OPAL (for "Open Algorithms") is a socio-technological innovation tinitially developed by a group of partners around MIT Media Lab, Imperial College London, Orange, World Economic Forum and Data-Pop Alliance. As of 2023, the initiative is run by Data-Pop Alliance.
Though its question-and-answer approach, OPAL aims to unlock the potential of sensitive data for public good purposes in a safe, scalable, inclusive, and socially and economically sustainable manner, in full compliance with GDPR and all relevant regulations and ethical guidelines and frameworks.
OPAL’s core is a privacy-preserving architecture supported by a participatory governance mechanism that allow getting answers to complex questions in the form of statistical indicators and insights. These are obtained by querying sensitive data without these data ever being shared and exposed by « sending the code to the data » through open algorithms rather than the other way around.

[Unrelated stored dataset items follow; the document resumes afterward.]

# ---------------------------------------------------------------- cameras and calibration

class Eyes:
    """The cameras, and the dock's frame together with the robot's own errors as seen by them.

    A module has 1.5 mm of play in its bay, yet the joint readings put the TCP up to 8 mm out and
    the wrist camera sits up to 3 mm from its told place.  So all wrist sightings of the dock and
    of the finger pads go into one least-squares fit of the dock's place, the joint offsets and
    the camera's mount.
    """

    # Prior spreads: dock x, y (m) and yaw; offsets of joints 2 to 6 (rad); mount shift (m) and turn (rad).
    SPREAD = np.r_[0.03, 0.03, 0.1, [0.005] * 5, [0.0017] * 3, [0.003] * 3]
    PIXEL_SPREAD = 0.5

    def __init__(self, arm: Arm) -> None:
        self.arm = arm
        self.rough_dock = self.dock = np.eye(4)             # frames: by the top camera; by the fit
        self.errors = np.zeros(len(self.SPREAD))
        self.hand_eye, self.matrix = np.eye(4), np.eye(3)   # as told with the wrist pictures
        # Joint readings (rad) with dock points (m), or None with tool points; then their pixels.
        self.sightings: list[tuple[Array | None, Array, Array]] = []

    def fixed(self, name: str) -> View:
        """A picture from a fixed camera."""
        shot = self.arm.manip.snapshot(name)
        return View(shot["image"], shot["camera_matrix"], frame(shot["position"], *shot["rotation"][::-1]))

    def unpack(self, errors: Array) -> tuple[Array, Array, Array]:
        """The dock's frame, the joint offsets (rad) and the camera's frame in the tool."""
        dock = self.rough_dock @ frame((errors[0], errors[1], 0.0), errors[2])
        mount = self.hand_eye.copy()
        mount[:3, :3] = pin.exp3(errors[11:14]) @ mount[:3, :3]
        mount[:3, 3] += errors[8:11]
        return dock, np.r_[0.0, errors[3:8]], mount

By combining the collective richness of « hard-to-reach data » such as mobile phone metadata, financial transactions, earth observation data, administrative records, microdata from statistical offices, but also survey data collected in complex settings on complex questions, it is designed to provide a better picture of human reality to official statisticians, policymakers, businesses, investors and citizens, while fostering inclusion and inputs of all on the kinds and uses of analysis performed on data about individuals and communities represented in these datasets.
Its use cases and application domains include analyses of climate change socioeconomic effects, education, health and transportation policies, poverty and vulnerability analyses, monitoring and evaluation of public policies and programs, private investment decisions and impact assessments, among others.
The ultimate value proposition of OPAL is to provide hard data to tackle hard problems.